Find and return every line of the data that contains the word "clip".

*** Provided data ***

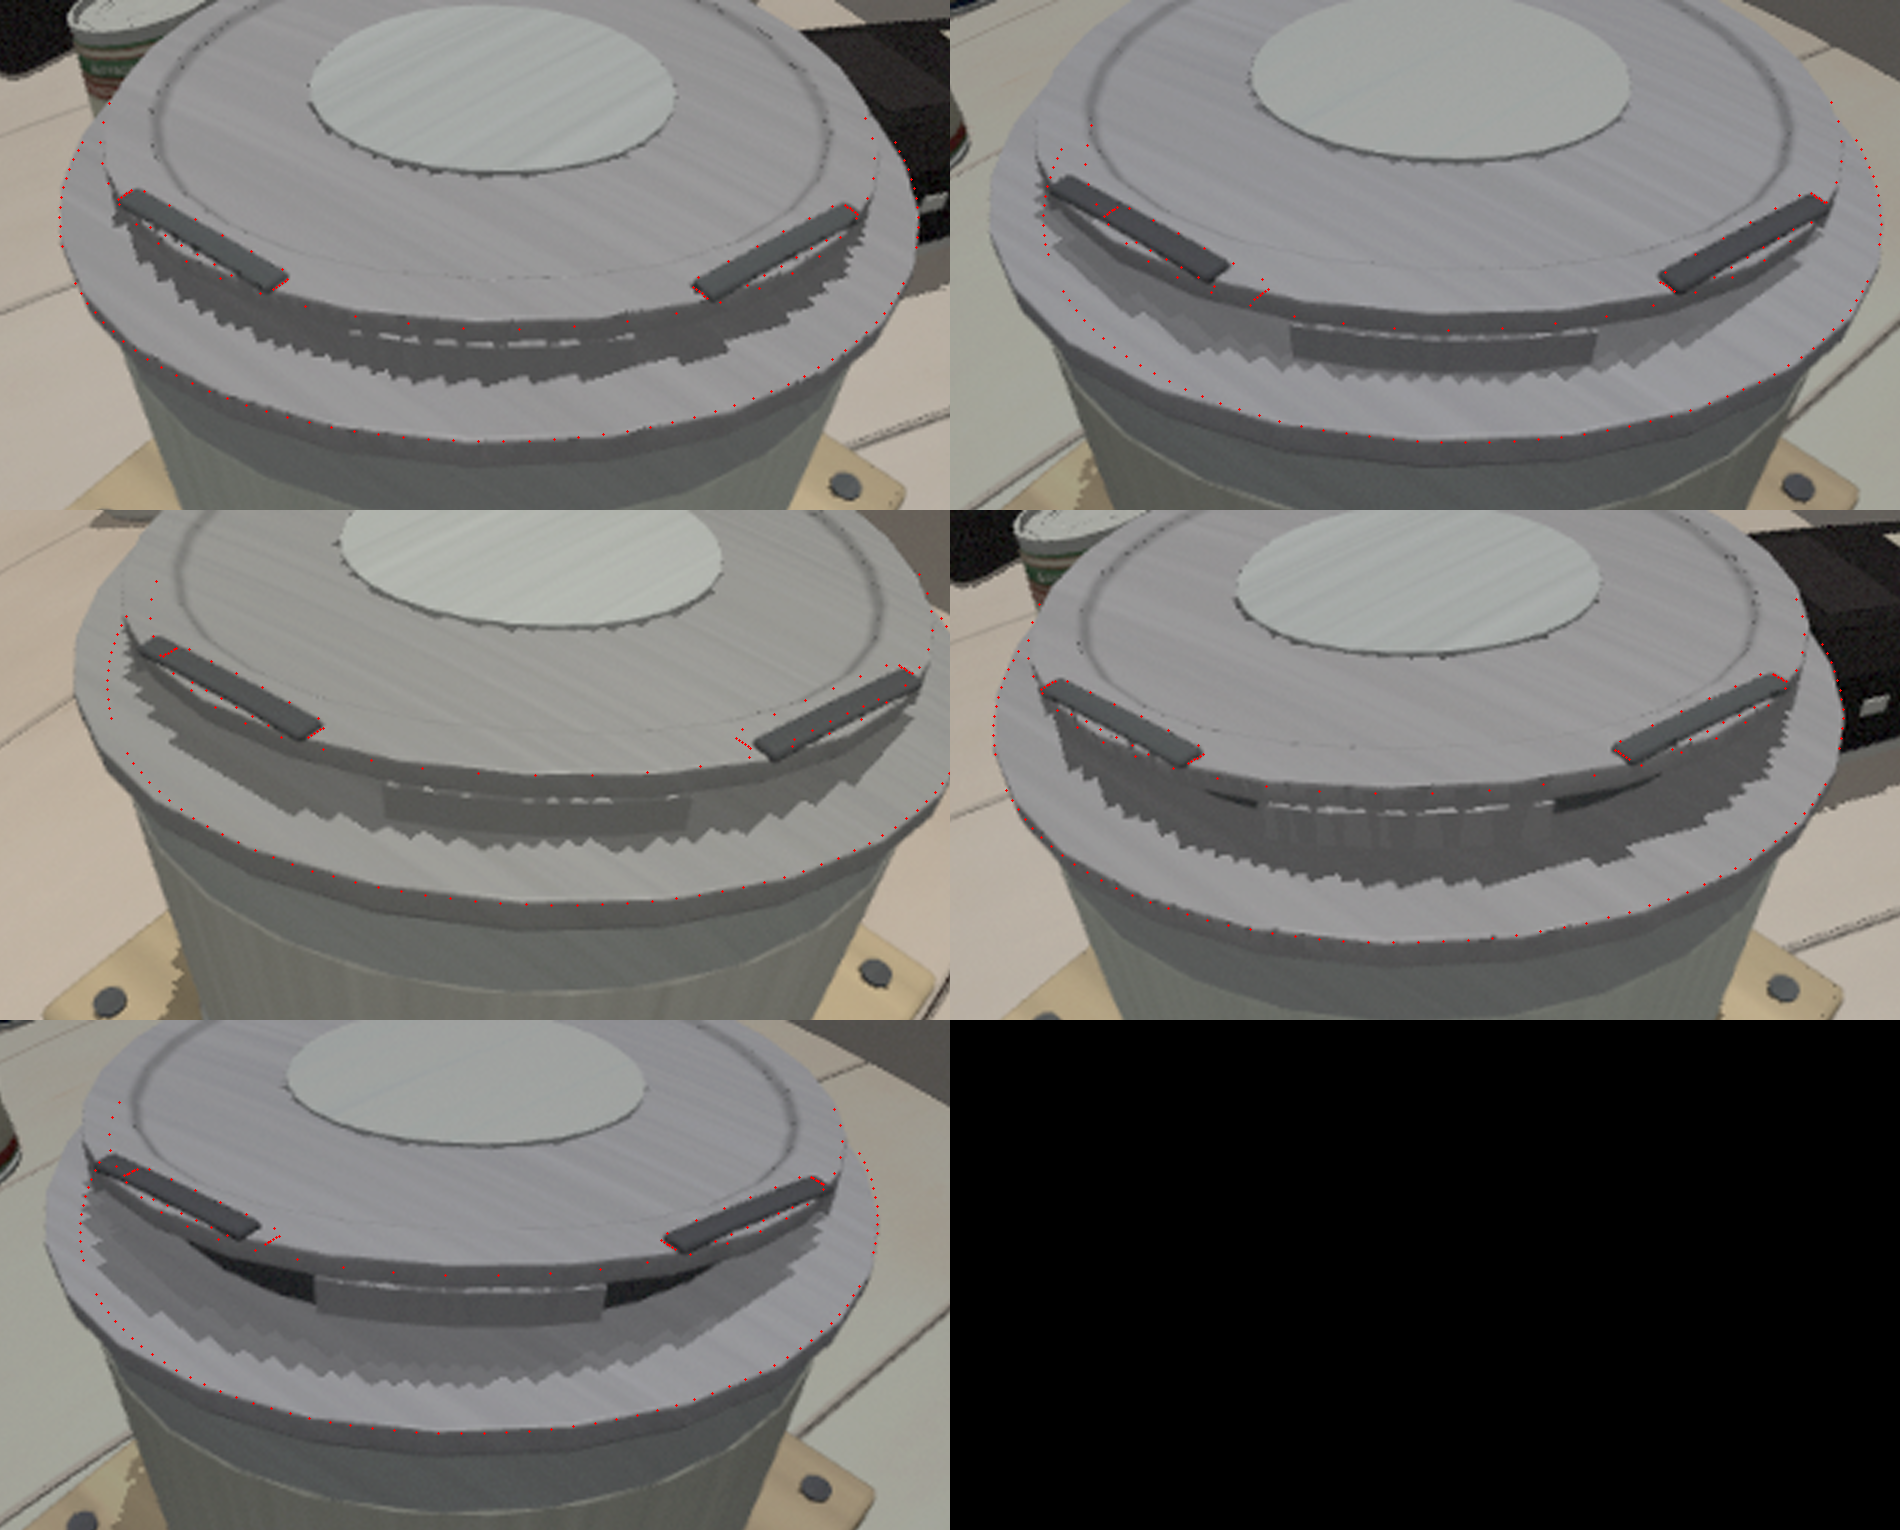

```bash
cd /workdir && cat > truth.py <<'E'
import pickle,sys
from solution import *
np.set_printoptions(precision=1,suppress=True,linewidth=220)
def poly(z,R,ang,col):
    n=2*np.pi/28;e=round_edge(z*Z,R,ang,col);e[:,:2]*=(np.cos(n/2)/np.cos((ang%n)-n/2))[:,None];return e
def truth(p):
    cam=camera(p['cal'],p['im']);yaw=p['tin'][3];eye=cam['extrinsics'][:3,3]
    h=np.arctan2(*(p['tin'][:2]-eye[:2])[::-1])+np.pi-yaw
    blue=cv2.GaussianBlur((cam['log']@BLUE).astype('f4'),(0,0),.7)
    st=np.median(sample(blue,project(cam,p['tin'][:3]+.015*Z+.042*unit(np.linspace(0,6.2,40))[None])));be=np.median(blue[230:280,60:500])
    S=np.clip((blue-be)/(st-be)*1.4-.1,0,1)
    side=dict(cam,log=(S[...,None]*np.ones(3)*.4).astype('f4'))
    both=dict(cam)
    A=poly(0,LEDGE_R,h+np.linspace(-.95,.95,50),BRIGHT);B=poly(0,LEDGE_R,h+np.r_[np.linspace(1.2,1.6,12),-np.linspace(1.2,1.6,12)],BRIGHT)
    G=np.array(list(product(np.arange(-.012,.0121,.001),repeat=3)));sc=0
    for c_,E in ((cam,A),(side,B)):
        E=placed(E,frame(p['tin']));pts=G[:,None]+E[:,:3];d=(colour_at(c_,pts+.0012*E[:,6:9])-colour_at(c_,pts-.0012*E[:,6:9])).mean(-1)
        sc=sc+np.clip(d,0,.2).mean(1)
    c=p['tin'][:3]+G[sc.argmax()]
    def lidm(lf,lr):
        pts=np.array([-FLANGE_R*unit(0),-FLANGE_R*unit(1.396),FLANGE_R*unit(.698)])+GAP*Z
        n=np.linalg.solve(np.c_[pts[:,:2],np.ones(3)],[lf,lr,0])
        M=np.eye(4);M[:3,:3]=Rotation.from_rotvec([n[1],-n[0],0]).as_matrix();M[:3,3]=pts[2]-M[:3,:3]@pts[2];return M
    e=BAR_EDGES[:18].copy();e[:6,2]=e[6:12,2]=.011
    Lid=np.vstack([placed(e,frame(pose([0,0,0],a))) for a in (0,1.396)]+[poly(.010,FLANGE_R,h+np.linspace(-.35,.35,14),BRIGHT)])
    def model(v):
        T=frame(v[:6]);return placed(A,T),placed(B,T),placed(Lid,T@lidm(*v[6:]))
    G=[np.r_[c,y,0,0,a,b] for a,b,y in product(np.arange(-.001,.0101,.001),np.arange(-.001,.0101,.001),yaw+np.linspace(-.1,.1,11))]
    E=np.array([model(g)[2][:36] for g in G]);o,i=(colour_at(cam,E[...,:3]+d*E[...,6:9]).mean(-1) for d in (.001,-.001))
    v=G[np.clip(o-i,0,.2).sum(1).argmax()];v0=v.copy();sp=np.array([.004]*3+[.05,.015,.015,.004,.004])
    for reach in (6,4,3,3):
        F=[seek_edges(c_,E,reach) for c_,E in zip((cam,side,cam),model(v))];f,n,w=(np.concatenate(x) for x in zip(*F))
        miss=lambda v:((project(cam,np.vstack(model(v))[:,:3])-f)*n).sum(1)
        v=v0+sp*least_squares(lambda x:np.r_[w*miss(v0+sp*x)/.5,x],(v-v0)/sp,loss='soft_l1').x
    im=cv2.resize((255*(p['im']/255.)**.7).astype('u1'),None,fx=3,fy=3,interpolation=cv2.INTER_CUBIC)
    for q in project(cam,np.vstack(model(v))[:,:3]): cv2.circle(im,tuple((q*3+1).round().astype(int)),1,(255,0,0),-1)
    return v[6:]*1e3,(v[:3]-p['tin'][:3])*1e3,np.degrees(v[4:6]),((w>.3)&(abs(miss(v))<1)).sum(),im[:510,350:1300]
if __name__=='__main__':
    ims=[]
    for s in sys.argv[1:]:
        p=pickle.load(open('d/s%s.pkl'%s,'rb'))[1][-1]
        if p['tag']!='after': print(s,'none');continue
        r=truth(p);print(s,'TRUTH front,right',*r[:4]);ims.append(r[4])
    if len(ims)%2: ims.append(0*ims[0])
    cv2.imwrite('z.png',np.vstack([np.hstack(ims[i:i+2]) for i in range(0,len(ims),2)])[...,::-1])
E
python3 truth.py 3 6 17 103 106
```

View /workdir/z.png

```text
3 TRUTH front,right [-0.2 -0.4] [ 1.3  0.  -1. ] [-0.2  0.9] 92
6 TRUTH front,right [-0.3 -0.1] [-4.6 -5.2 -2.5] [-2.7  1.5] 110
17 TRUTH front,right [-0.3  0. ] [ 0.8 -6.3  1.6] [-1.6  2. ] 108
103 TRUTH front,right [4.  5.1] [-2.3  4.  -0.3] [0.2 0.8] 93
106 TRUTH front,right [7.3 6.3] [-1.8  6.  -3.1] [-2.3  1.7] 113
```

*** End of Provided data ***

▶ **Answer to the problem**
    S=np.clip((blue-be)/(st-be)*1.4-.1,0,1)
        sc=sc+np.clip(d,0,.2).mean(1)
    v=G[np.clip(o-i,0,.2).sum(1).argmax()];v0=v.copy();sp=np.array([.004]*3+[.05,.015,.015,.004,.004])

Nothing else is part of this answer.